Resilience-Based Care Coordination Program Benefits IBD


MONDAY, Nov. 2, 2020 (HealthDay News)

The Gaining Resilience Through Transitions (GRITT) methodology, a resilience-based care coordination approach to chronic disease, can reduce health care utilization in patients with inflammatory bowel disease (IBD), according to a study presented at the annual meeting of the American College of Gastroenterology, held virtually from Oct. 23 to 28.

Laurie Keefer, Ph.D., from the Icahn School of Medicine at Mount Sinai in New York City, and colleagues examined whether the GRITT methodology could reduce health care utilization in psychosocially complex IBD. A total of 336 patients with IBD who screened positive for low resilience were enrolled: 126 engaged in and graduated from the program and 210 served as controls.
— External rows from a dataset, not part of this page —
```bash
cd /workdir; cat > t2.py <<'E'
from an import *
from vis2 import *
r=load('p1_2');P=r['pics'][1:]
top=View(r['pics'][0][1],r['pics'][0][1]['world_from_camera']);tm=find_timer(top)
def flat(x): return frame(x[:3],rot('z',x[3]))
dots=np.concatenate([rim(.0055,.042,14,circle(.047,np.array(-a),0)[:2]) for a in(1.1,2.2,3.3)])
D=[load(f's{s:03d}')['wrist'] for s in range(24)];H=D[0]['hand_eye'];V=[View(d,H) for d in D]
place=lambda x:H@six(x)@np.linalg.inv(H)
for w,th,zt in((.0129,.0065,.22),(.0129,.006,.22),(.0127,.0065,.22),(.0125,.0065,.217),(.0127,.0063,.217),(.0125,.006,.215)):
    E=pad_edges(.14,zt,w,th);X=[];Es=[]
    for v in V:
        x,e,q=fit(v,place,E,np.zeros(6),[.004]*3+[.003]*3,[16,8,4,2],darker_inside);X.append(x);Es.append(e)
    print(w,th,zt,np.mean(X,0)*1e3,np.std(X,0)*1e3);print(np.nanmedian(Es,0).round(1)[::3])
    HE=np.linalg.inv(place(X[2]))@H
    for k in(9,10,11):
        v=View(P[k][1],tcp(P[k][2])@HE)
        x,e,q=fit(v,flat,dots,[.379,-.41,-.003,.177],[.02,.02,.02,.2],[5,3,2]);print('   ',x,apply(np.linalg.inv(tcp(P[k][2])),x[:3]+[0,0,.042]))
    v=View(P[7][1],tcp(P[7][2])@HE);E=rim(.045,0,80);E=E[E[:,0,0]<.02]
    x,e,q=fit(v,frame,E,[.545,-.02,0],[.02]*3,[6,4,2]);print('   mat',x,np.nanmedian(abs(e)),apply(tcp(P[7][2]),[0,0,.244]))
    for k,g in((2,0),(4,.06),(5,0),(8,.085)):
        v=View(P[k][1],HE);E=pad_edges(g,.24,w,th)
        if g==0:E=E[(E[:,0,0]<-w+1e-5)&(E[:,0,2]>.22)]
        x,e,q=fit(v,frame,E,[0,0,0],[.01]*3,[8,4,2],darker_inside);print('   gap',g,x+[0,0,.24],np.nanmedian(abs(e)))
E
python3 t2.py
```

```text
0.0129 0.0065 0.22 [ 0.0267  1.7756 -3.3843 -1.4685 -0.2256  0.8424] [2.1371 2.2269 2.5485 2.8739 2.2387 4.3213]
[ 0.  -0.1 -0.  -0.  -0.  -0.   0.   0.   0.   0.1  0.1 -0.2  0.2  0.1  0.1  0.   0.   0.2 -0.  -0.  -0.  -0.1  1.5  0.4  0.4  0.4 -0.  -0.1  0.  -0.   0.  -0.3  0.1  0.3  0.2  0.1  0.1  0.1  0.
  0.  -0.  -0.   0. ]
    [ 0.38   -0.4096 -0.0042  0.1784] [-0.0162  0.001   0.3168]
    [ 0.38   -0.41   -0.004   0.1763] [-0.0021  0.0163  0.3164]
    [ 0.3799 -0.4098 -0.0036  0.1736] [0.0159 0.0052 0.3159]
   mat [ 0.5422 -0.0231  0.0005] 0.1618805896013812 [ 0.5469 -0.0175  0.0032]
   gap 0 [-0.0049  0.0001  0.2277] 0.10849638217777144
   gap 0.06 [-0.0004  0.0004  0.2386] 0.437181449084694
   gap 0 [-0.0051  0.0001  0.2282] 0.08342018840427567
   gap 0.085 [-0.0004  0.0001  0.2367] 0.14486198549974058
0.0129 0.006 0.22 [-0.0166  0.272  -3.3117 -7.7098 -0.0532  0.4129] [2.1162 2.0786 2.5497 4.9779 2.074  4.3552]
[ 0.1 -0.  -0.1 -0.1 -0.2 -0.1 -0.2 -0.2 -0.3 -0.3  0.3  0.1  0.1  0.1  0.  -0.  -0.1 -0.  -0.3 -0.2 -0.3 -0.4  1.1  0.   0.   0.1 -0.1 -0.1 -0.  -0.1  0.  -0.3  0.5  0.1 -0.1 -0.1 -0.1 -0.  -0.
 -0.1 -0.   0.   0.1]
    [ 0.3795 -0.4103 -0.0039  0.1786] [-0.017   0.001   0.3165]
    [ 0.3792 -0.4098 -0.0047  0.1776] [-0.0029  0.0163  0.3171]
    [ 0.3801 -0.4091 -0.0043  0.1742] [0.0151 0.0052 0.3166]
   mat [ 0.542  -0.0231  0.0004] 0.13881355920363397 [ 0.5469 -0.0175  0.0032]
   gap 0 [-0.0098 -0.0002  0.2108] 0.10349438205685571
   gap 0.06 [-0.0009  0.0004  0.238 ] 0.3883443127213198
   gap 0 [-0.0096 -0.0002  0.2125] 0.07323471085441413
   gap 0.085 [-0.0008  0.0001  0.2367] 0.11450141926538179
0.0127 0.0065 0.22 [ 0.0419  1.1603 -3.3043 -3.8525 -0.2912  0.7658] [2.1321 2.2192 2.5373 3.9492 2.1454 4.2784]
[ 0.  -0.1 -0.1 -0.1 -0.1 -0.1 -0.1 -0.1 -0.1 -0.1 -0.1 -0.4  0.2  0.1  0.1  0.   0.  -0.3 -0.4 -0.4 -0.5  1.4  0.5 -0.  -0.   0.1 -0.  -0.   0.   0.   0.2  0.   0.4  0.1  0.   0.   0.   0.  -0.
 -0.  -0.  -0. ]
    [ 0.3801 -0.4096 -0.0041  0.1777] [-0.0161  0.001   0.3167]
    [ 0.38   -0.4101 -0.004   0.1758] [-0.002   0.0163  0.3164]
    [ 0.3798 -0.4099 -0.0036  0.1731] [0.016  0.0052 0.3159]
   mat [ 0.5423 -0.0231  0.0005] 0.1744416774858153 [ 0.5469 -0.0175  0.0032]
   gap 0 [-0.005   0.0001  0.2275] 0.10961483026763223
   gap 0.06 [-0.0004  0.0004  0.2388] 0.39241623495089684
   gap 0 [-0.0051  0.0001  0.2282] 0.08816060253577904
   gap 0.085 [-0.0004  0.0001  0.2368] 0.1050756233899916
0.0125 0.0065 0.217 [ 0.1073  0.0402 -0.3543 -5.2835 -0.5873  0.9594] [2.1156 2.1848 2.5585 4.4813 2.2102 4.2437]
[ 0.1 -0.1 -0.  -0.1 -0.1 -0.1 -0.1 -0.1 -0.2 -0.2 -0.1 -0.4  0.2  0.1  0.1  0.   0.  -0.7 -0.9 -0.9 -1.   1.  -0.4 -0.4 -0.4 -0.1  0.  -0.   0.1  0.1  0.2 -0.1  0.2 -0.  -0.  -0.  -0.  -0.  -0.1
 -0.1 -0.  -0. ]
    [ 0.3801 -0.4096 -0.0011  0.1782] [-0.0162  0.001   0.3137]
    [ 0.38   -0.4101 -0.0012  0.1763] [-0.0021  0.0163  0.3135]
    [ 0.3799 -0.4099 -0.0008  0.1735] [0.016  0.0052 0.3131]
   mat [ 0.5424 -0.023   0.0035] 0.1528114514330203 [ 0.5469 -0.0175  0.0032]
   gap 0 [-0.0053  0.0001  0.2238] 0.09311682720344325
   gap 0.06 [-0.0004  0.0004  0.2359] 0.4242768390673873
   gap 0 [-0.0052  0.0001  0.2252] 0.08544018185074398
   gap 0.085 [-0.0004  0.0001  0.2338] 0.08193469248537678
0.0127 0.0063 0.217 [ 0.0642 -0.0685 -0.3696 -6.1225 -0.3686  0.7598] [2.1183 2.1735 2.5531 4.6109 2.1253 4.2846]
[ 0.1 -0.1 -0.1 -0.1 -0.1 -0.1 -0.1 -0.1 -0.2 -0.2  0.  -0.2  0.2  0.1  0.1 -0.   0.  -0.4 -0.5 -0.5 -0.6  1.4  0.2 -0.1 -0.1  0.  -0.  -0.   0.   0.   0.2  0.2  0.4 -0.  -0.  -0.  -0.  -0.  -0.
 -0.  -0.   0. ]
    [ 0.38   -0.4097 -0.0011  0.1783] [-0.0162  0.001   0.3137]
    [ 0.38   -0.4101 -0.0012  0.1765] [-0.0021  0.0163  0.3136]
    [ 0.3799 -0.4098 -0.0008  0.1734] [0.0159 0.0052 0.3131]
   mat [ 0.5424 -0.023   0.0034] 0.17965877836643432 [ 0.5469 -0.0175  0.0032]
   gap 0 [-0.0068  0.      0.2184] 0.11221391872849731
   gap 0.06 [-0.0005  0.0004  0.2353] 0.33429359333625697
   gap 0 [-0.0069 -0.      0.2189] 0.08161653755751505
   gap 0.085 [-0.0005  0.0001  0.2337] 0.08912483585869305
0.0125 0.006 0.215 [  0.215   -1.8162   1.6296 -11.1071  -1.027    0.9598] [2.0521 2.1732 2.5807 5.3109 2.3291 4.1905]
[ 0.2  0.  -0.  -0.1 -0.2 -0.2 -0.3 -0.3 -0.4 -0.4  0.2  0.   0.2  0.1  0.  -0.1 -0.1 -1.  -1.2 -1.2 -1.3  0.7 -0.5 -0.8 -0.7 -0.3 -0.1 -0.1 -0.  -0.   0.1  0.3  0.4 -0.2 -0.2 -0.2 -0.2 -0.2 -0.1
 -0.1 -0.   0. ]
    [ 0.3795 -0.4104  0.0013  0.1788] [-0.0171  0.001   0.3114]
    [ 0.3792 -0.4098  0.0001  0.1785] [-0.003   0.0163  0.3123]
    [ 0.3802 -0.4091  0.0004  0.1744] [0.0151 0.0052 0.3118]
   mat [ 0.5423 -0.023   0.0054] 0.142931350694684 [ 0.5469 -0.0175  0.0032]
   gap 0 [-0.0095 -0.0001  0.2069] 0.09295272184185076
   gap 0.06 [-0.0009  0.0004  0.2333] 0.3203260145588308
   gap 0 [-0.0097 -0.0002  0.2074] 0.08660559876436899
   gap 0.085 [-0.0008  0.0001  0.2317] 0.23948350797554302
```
The researchers found that controls were more likely to have ulcerative colitis, be male, and be non-commercially insured. Graduates had reductions of 90 and 88 percent in emergency department visits and hospitalizations, respectively. Controls had a reduction of 4 percent in emergency department visits and an increase of 65 percent in hospitalizations. Graduates had a 33-point increase in the GRITT score, indicating improved resilience.

“The pandemic has taken an unprecedented toll on patients, causing an uptick in stress, depression, anxiety, and sleep disturbances,” Keefer said in a statement. “We were thankful to have GRITT available as a source of support in an unusually difficult and uncertain time.”